Yöredeki pazarlarda ticari olarak önem taşıyan diğer bir ürün zeytinyağından yapılan sabundur. Alanda birkaç yıl öncesine kadar bazı köylerde çitlembik (Pistacia terebinthus) yağından sabun yapıldığı bilgisine ulaşılmıştır. Havran İlçesi Çakırdere Köyü'nde yapılan araştırmalarda 70 yaş civarı bazı kaynak kişilerin, çitlembik (Pistacia terebinthus) meyvelerinden elde edilen yağın eskiden kızartmalarda da kullanıldığı bilgisini belirtmiş olmaları, oldukça dikkat çekici bulunmuştur. Tarama yapılan etnobotanik kaynakların hiçbirinde bu veriye ulaşılmamıştır. Çitlembik meyveleri su içine bırakıldıklarında, kırmızı ve içi boş olanlar yüzeye çıkar ve bunlar genellikle hayvanlara verilir, bununla beraber siyah ve içi dolu olan çitlembik meyveleri dibe çöker. Siyah çitlembik meyveleri ezilerek yağ eldesinde kullanılmaktadır. Bu gelenek günümüzde tamamen kaybolma noktasındadır. Araştırma alanında yapılan detaylı çalışmalarda hâlâ Havran İlçesi'ne bağlı Çakırdere ve
Taşarası köylerinden toplanan çitlembiklerin bazı aileler tarafından sabun üretmek amacı ile Dursunbey İlçesi'ne götürüldüğü tespit edilmiştir. Havran ve Burhaniye ilçelerini etnobotanik açıdan karşılaştırdığımızda temel olarak büyük farklara rastlanılmamaktadır. İlçeler arasındaki küçük farklara baktığımızda, denize yakınlık ve yöresel isim başlıkları ön plana çıkmaktadır.
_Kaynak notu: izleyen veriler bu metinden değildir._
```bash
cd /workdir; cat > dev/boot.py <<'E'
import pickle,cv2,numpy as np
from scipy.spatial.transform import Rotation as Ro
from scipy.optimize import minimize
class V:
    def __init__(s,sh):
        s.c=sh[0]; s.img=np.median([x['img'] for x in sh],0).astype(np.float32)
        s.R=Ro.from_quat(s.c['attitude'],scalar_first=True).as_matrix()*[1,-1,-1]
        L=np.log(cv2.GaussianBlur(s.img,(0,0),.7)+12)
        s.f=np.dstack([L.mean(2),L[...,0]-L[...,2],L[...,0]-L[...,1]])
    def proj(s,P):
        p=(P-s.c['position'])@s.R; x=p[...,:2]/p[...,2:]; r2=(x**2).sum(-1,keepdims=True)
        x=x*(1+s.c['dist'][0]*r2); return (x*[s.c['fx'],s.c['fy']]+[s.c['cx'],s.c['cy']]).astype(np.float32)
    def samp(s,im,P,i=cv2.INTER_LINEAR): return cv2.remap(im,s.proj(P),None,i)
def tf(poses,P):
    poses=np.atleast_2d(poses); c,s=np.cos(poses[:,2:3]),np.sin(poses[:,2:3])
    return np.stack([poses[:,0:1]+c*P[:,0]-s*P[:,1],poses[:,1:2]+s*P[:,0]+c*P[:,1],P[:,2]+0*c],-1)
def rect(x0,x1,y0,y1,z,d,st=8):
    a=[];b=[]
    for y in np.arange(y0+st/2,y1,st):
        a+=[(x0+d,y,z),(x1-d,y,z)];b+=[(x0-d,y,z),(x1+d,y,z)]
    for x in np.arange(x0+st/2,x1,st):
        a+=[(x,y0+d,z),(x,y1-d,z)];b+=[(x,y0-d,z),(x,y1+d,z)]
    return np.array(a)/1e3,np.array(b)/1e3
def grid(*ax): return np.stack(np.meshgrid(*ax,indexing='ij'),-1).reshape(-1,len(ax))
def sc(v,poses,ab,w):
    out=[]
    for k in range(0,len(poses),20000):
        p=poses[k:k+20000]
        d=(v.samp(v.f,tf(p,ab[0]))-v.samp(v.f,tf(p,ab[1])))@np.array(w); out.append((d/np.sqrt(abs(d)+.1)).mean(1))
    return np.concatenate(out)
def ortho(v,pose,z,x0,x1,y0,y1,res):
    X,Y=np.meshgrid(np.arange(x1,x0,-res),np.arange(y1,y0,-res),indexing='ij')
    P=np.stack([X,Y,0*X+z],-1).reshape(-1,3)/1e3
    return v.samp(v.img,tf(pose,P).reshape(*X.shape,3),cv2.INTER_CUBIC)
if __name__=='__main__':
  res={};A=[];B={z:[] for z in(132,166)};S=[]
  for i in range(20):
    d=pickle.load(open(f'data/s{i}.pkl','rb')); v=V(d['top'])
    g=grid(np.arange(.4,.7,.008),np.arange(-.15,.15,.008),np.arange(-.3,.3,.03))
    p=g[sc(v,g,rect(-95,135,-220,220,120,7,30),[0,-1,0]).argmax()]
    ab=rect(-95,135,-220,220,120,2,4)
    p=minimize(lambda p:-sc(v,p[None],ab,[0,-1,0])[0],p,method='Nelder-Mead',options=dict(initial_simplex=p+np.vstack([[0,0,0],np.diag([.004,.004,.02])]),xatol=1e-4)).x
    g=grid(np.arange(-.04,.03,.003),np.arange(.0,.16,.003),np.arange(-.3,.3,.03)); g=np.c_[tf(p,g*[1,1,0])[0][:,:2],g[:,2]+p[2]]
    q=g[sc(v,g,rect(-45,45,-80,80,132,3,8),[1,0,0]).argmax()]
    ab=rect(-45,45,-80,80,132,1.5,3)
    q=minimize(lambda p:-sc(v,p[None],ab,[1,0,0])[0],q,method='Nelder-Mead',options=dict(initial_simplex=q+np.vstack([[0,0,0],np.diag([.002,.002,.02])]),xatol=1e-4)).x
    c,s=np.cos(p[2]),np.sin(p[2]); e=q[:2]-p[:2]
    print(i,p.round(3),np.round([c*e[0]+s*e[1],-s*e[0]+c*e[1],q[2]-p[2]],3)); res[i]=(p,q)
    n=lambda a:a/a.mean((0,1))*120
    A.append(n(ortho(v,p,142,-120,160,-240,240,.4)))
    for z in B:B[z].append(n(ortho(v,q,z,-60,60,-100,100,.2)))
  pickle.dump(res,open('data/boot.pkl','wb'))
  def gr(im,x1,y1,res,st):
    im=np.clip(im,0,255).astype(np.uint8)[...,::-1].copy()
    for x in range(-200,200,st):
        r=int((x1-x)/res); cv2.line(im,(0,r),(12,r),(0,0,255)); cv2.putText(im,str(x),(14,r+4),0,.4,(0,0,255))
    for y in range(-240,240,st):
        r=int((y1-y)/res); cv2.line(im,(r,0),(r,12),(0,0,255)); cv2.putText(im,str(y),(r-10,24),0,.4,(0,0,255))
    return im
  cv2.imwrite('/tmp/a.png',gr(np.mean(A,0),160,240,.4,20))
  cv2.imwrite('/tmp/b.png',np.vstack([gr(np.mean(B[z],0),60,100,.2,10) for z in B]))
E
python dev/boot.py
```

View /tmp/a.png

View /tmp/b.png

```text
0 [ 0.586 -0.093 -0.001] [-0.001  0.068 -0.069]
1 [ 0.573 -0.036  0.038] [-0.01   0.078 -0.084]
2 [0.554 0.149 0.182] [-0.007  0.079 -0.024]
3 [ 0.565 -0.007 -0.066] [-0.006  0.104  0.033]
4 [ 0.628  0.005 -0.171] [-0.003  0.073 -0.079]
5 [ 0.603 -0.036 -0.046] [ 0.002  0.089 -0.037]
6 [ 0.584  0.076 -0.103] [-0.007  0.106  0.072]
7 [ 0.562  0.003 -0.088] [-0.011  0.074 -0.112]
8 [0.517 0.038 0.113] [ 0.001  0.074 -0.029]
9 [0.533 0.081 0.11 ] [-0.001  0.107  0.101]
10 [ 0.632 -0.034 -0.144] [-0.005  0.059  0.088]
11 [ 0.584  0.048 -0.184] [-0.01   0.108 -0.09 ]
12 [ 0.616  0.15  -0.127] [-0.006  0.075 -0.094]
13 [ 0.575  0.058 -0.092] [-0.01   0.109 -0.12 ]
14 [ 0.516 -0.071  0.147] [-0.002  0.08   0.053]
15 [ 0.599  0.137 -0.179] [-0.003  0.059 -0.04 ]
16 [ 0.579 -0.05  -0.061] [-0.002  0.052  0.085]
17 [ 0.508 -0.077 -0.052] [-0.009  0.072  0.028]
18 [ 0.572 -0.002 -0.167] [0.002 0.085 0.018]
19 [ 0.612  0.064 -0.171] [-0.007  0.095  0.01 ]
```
Burhaniye denize kıyısı olması itibarı ile doğal olarak deniz börülcesi
(Salicornia europaea), deniz fasulyesi (Salsola soda) gibi deniz kıyısında yetişen taksonlar bakımından Havran'a göre farklılık gösterir. Otlara verilen yöresel isimlere bakıldığında, Burhaniye yöresinde kafkaliza(Tordylium apulum), radika (Taraxacum officinale), vilita (Amaranthus retroflexus), istifno (Solanum nigrum) vb. bazı taksonların Rumca kökenli isimleri hâlâ yaygın olarak bilinip kullanılmasına rağmen, Havran yöresinde bu isimlerin hemen hemen hiç bilinmemesi dikkat çekicidir. Bunun nedeni muhtemelen Rum vatandaşların kıyı şeridinden ayrılışının iç bölgelere göre daha yakın zamanda olmasıdır. Yörede Havran ve Burhaniye pazarlarını karşılaştırdığımız zaman, birbirlerine yakın oldukları için temel farklar görülmemektedir. Burhaniye ve Havran köylerinden çoğu kişinin, her iki pazara da tezgah açtığı tespit edilmiştir. Havran İlçesi daha çokdağ köyüne sahip olduğu için pazarlarda satılan yabani ot çeşitliliği daha fazladır. Diğer taraftan
Araştırma alanında yörenin genel yapısının içinde farklılık gösteren kültürel gruplar da yaşam sürmektedir. Alevi - Türkmenler ve Roman grupları değişik kültürleriyle yörenin kültürel zenginliğinin önemli bileşenleridirler. Yörede yaşayan Alevi - Türkmenlerin Burhaniye - Tahtacı Köyü ve bir miktar da Pelitköy'de yaşadıkları görülmektedir. Alevi- Türkmen kültüründe bitkilerden faydalanma ilişkisi beşikten başlar ve ölünce gömüldükleri tabutlarla kısmen sona erer. Ancak mezar taşlarına yaptıkları çiçek süsleri onlara eşlik etmeye devam eder. Alevi- Türkmenler'in ölülerini çınar (Platanus orientalis) ve kızılçam (Pinus brutia) odunundan yapılmış tabutlarla beraber gömmeleri, yöredeki diğer hiçbir grupta görülmemektedir. Ayrıca yine bu grubun üzerlik tohumlarını (Peganum harmala) ve buğday başaklarını (Triticum aestivum) nazarlık olarak evlerde ve çocuk beşiklerinde kullanmaları, yörenin genel yapısından farklılık gösterir. Gıda ve tıbbi olarak faydalanılan otlar isimlendirme olarak küçük farklılık gösterse de, kullanılan çeşitler ve faydalanma şekilleri diğer gruplarla aynıdır.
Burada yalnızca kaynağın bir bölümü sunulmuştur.